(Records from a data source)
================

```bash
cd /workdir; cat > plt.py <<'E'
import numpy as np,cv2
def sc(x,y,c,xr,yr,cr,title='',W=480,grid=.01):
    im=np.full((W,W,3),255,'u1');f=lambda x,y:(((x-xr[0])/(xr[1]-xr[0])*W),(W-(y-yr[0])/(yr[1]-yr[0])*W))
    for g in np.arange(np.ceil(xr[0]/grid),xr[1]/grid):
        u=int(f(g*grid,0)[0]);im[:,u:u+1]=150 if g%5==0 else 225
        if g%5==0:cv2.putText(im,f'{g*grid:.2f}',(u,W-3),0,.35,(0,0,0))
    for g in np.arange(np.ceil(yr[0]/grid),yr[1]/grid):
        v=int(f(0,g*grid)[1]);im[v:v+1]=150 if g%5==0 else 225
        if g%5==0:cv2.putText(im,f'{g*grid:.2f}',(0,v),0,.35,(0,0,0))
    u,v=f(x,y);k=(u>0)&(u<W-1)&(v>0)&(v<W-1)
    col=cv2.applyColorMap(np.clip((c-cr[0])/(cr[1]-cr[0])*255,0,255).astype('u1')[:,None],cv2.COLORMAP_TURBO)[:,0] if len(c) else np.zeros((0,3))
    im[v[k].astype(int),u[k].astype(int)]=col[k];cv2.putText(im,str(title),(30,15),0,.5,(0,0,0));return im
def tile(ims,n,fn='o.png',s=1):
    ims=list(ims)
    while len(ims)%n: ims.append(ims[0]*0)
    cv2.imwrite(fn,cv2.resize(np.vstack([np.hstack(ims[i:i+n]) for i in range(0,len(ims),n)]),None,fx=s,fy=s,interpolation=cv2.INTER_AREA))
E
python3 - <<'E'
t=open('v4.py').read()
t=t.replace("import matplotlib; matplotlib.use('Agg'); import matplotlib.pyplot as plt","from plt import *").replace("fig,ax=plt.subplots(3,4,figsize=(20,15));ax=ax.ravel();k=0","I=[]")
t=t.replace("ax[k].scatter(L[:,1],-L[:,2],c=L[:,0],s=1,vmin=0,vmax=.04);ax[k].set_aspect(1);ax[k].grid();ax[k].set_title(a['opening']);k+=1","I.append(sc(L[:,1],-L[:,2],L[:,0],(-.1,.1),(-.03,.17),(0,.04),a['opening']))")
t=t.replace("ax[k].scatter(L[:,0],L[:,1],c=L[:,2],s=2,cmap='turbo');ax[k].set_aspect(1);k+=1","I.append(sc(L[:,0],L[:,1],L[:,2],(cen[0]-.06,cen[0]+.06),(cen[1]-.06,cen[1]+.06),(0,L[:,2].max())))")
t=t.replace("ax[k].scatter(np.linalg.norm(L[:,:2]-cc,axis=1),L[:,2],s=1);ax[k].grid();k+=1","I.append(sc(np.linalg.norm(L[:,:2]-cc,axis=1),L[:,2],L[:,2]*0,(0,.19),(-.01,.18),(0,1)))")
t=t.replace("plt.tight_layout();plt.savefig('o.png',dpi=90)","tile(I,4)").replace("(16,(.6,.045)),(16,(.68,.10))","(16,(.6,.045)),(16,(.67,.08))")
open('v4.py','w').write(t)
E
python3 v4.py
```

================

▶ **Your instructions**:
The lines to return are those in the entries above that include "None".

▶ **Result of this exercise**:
    col=cv2.applyColorMap(np.clip((c-cr[0])/(cr[1]-cr[0])*255,0,255).astype('u1')[:,None],cv2.COLORMAP_TURBO)[:,0] if len(c) else np.zeros((0,3))
    cv2.imwrite(fn,cv2.resize(np.vstack([np.hstack(ims[i:i+n]) for i in range(0,len(ims),n)]),None,fx=s,fy=s,interpolation=cv2.INTER_AREA))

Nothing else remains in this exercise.